I've sat down with so many homeowners over the last several years who could not sell their home because they owe more than the house is worth. Some folks simply bought their house at the top of the market and were victims of the decline. Others, however, who had bought earlier in the decade or sooner, used their equity for fun. They were now stuck in a home they no longer wanted or could afford. Some are sticking it out, many have gone to foreclosure and others sold and had to bring money to the settlement table to satisfy their debt.
I hope this makes sense! If not, don't be afraid to ask.
I don't mean to sound so dramatic, but the buyer's market is facing certain Armageddon. It will come in three phases.
1. Interest Rates - At the end of March, the stimulus money that has been allocated to keep interest rates low will run out. Some economists predict the rates will go up as high as 1% over night. It is more likely to be about .5% initially and then slowly works its' way up over the next 18 months. I don't think that 7% interest rates are out of the question by the middle of 2011 to early 2012. That means that a $200,000 house will cost almost $400 more per month then than it does now.

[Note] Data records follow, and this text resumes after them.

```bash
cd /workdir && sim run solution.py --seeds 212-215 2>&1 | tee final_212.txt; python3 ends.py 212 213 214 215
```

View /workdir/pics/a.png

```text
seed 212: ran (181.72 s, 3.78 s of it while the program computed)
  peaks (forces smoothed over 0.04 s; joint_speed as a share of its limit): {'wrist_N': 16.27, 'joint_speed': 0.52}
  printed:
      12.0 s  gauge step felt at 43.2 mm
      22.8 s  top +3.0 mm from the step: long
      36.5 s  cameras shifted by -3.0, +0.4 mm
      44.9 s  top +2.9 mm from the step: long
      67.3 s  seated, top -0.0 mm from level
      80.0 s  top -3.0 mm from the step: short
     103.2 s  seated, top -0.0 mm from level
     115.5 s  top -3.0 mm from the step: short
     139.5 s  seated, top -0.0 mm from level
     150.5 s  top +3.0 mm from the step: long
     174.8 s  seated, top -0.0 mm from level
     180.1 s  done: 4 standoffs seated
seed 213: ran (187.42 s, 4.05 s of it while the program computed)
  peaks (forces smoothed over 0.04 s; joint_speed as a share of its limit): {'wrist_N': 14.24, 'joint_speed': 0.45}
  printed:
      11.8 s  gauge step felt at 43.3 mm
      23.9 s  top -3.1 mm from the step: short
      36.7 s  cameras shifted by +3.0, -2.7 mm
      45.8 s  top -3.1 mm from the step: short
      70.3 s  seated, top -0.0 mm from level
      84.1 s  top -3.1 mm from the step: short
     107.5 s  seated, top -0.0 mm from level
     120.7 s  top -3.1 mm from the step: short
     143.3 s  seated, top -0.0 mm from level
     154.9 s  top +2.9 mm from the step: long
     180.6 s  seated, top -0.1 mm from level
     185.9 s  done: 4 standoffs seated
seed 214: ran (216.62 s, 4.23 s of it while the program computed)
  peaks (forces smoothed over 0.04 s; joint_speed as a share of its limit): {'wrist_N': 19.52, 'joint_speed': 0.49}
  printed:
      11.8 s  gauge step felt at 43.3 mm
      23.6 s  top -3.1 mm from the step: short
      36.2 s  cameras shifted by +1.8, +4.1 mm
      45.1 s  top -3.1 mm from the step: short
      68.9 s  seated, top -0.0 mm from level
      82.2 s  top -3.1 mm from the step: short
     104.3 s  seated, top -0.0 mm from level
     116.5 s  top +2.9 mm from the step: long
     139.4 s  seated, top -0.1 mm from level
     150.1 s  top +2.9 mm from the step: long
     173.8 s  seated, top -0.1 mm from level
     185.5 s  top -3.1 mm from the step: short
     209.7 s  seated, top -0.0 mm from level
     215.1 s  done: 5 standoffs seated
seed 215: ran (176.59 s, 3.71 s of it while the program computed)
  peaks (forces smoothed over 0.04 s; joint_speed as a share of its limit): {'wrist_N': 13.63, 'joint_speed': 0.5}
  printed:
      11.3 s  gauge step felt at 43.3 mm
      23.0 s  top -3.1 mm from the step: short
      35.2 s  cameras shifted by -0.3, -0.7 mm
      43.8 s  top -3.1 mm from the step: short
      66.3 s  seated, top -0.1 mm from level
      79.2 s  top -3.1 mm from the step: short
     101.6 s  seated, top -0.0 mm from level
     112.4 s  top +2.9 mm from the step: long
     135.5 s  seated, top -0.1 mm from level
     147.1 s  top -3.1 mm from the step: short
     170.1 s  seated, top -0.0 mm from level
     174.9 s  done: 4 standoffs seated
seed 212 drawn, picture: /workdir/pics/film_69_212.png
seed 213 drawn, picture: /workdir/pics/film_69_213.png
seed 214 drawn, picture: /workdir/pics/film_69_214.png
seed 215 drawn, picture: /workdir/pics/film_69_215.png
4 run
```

2. Bandwagon - The job market will continue to improve slowly and steadily over the next several months which will have a cause and effect of increased sales over that time period. The media will begin to report that housing is improving and since "everybody is doing it", then others will jump in the market. As more people jump in, mortgages rates will increase because of the demand. More people in the market place means no more great deals and a return of competing offers between buyers.

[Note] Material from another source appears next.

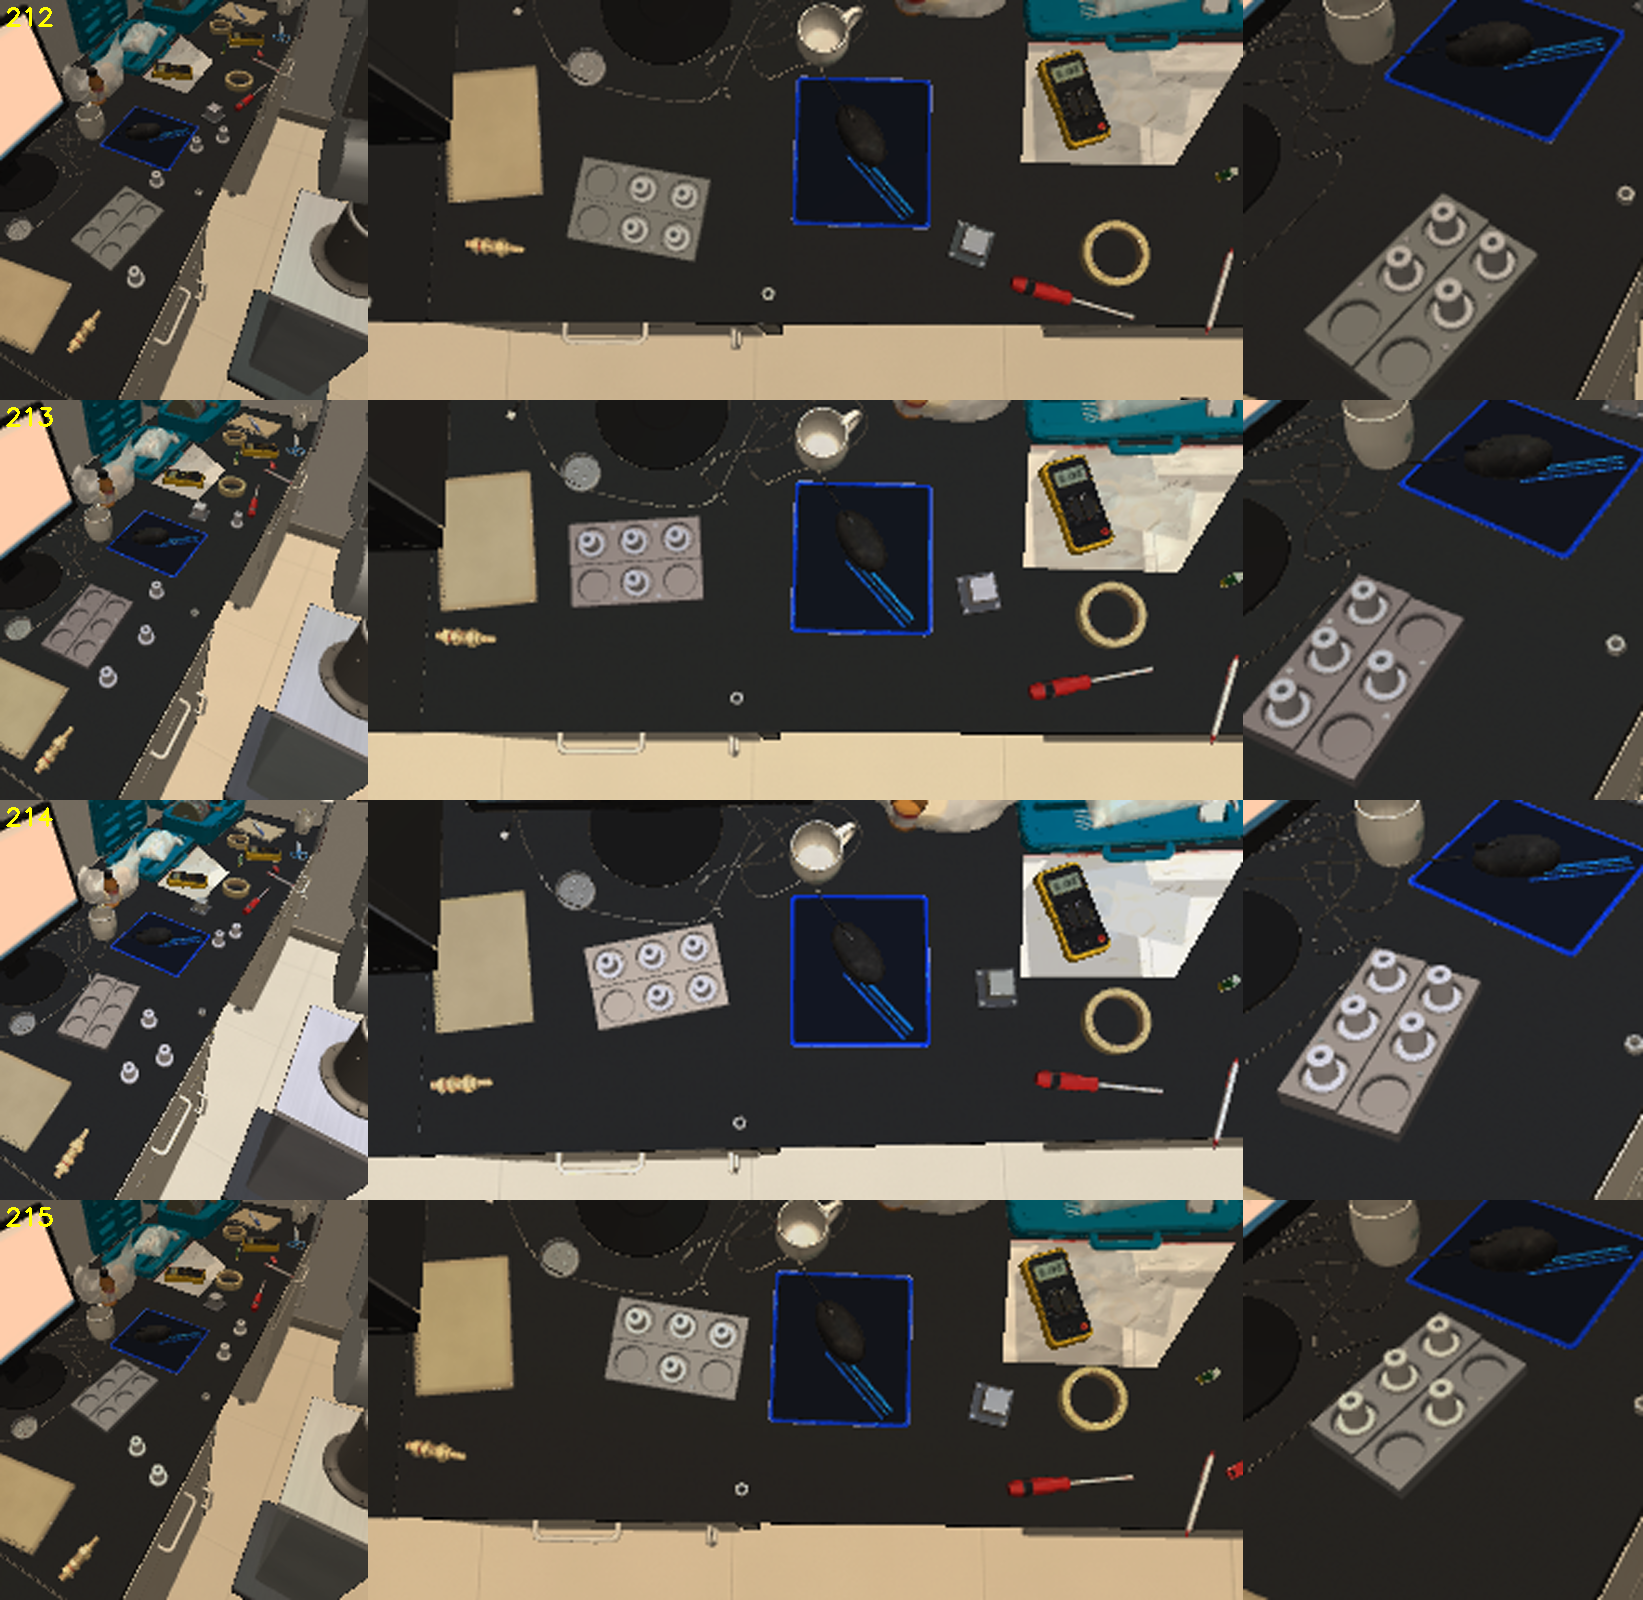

3. Ease of Credit - As we continue to put time between the credit crisis, sub-prime mortgages, and other bad loans, credit and mortgages will become easier to obtain. I hope to God that it is not as easy to get a mortgage as it was in the first six years of this century, but it is likely to ease a bit. As credit eases, more buyers can enter the market place. More buyers means multiple offers on properties and an increase in property values.
There are other factors, of course, that will lead to the end of the buyer's market, but these are the highlights. The point is, if you can buy a house now, do it! I will not tolerate anyone telling me in 2012 that they wish they bought in 2009/2010; especially if you are able to. :)
The good news is if you already own a home, you are likely to see improving values over this time period. Especially if you own a home in the corridor between Washington D.C. and Philadelphia. Tell all of your friends and family members to jump into the housing market now, before it is too late!